Тем временем к аналогичным выводам уже пришли отдельные врачи из Британии и США. И тем не менее многие и многие светила Европы травили Земмельвейса и шельмовали его, что не способствовало душевному здоровью. Он начал писать не просьбы и предложения, а угрозы. Он обещал ославить видных акушеров Австрии и других стран как убийц. В конце концов он написал обширный доклад, содержащий много точных цифр и фактов, но почти бессвязный сам по себе. Огромную часть доклада составляли обвинения и угрозы в адрес коллег.
Любому было бы понятно, что внедрить таким образом ничего не получится – требуется аккуратное просвещение, привлечение множества сторонников, даже создание движения... Никак не конфликт с признанными авторитетами. Но Игнац не мог остановиться. Он предупреждал о врачах-убийцах уже не только знакомых, но и незнакомцев. Всех мужчин, у которых была жена.
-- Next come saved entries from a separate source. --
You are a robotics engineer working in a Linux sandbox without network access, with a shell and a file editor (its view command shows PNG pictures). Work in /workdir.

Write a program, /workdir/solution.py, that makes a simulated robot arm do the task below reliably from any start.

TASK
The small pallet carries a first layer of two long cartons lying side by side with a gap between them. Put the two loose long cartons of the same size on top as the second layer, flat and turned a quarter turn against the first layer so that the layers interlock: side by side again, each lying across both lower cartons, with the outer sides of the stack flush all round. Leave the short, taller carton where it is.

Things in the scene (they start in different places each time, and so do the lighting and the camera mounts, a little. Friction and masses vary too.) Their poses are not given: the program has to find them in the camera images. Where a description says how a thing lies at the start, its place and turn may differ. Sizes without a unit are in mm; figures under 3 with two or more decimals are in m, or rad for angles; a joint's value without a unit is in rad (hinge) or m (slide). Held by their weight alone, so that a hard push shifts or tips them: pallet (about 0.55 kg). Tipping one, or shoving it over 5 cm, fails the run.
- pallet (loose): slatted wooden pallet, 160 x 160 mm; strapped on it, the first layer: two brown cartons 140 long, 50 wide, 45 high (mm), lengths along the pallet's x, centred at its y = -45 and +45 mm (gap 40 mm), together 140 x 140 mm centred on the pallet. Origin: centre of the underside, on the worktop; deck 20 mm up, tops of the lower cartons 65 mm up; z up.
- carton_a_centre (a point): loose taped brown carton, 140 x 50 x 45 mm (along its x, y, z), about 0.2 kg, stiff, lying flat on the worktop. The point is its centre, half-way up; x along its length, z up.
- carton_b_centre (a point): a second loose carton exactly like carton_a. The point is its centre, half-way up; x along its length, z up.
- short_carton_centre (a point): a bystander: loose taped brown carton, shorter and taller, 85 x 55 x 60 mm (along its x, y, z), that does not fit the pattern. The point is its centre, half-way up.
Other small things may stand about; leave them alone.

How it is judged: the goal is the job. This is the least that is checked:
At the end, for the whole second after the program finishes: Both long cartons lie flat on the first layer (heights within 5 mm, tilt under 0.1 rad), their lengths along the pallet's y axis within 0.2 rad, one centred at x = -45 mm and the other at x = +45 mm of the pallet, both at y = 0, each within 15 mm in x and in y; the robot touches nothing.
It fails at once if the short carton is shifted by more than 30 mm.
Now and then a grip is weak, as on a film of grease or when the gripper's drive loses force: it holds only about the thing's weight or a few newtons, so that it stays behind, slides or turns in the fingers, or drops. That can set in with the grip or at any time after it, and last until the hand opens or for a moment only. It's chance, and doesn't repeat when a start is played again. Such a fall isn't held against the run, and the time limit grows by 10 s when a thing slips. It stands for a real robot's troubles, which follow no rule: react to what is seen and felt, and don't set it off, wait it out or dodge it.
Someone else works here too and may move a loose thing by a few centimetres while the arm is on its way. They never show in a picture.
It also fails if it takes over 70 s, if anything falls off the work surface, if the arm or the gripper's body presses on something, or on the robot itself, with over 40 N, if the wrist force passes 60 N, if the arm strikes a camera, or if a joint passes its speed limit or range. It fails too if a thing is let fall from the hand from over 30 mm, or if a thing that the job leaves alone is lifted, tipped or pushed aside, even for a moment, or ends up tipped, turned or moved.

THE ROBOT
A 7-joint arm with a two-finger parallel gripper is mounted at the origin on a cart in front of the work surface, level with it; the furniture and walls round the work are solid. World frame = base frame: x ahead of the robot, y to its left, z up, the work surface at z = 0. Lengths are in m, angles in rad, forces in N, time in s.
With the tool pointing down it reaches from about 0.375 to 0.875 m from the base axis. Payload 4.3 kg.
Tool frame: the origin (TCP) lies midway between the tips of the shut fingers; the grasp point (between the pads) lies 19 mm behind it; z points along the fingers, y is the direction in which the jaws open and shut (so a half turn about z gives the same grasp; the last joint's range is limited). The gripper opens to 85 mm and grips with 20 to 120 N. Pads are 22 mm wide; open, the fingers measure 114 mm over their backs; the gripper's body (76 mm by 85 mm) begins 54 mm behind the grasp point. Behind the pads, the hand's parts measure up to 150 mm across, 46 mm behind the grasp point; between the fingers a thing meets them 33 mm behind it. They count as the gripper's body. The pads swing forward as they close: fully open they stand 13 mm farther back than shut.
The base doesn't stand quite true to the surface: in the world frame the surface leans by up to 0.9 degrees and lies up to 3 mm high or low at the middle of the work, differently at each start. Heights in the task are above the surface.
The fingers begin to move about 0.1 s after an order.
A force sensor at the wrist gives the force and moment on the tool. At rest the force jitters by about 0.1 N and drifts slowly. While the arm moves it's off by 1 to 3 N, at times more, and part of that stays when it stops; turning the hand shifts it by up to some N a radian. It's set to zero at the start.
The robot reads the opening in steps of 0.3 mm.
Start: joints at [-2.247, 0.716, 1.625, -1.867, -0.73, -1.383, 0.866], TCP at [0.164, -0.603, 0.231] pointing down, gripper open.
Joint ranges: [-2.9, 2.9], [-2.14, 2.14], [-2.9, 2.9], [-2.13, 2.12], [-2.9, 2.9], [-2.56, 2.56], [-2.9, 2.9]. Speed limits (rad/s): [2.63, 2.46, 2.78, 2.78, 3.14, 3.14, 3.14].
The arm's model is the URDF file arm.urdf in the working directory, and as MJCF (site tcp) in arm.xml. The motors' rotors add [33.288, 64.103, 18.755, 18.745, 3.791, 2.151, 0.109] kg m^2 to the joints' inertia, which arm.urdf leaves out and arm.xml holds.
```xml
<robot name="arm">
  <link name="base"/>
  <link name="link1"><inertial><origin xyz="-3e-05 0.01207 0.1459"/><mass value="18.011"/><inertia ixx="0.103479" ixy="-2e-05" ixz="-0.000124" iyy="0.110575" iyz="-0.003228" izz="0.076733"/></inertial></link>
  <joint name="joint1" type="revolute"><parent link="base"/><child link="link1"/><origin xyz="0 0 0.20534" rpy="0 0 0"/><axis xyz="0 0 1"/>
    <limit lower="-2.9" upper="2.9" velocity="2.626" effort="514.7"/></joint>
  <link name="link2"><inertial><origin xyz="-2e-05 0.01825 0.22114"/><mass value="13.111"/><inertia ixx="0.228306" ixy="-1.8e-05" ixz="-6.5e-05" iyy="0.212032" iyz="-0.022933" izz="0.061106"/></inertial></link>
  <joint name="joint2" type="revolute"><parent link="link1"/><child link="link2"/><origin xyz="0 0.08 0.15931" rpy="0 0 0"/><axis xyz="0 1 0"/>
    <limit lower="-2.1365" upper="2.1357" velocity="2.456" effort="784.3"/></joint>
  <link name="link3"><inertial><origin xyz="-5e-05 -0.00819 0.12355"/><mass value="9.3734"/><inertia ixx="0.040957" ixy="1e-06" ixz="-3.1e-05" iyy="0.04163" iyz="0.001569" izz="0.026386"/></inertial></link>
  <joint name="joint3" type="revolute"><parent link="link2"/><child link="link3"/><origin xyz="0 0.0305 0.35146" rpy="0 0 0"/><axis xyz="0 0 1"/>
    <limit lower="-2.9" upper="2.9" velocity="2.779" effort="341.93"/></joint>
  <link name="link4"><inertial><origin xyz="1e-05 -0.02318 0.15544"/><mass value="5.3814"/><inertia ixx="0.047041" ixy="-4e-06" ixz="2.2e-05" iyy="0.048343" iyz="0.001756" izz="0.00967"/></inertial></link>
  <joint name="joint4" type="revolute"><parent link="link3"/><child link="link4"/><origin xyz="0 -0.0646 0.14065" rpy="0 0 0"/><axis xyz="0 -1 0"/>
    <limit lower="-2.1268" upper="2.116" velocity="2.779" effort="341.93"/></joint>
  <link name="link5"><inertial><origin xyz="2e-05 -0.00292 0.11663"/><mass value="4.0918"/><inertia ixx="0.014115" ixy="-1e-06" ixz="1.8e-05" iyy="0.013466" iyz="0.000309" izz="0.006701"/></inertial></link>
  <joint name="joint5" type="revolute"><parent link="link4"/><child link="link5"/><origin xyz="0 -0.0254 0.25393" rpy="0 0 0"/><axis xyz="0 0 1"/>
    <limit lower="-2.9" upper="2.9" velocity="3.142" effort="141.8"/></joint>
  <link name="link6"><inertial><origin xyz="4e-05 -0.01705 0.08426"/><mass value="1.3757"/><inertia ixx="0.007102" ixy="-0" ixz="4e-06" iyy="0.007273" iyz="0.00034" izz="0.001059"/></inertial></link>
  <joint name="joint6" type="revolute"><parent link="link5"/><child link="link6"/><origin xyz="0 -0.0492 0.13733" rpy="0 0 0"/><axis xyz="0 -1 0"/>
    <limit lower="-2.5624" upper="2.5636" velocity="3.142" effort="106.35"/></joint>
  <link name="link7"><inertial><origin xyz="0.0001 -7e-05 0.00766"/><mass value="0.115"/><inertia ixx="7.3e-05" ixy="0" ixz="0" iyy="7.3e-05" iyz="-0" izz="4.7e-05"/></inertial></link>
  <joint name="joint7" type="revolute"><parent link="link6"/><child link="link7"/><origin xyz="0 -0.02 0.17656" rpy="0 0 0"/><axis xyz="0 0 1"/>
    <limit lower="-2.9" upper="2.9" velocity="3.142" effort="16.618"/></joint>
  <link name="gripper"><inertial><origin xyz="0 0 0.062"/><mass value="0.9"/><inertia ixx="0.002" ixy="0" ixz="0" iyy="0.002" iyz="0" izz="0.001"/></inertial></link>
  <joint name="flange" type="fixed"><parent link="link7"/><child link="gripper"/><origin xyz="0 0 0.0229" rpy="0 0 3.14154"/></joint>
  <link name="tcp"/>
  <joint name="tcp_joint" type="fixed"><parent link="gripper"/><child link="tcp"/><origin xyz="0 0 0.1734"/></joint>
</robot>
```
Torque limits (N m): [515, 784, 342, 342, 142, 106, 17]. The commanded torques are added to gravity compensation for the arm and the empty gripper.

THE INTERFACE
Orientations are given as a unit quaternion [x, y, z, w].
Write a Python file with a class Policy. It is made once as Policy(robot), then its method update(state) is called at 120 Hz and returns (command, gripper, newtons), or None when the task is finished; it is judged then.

В конце концов два знакомых врача привезли Земмельвейса под каким-то предлогом к психиатрической клинике. Увидев здание и поняв, что это, доктор пытался бежать. Его схватили и скрутили ражие санитары. Вместе с ними до самых дверей клиники шла, рыдая, молодая жена доктора с ребёнком на руках. После того, как за Игнацем и санитарами закрылась дверь, она ещё долго стояла перед ней вся в слезах. Потом ушла.
Земмельвейса лечили самыми передовыми научными способами, которые, однако, в психиатрии тогда были не лучше, чем в акушерстве. Его держали связанным, давали слабительное, обливали ледяной водой. А когда он слишком пытался протестовать, настаивая, как врач, на то, что его состояние ухудшается от этих мер – незатейливо били.
В 1977 году был обнаружен протокол вскрытия в городском морге – последнего для Игнаца Земмельвейса. Он выступил объектом процедуры. В протоколе были упомянуты обширные травмы мягких тканей, страшные переломы костей и плеврит, который мог, судя по всему, также иметь причиной жуткое обращение в клинике. Причиной смерти был указан сепсис.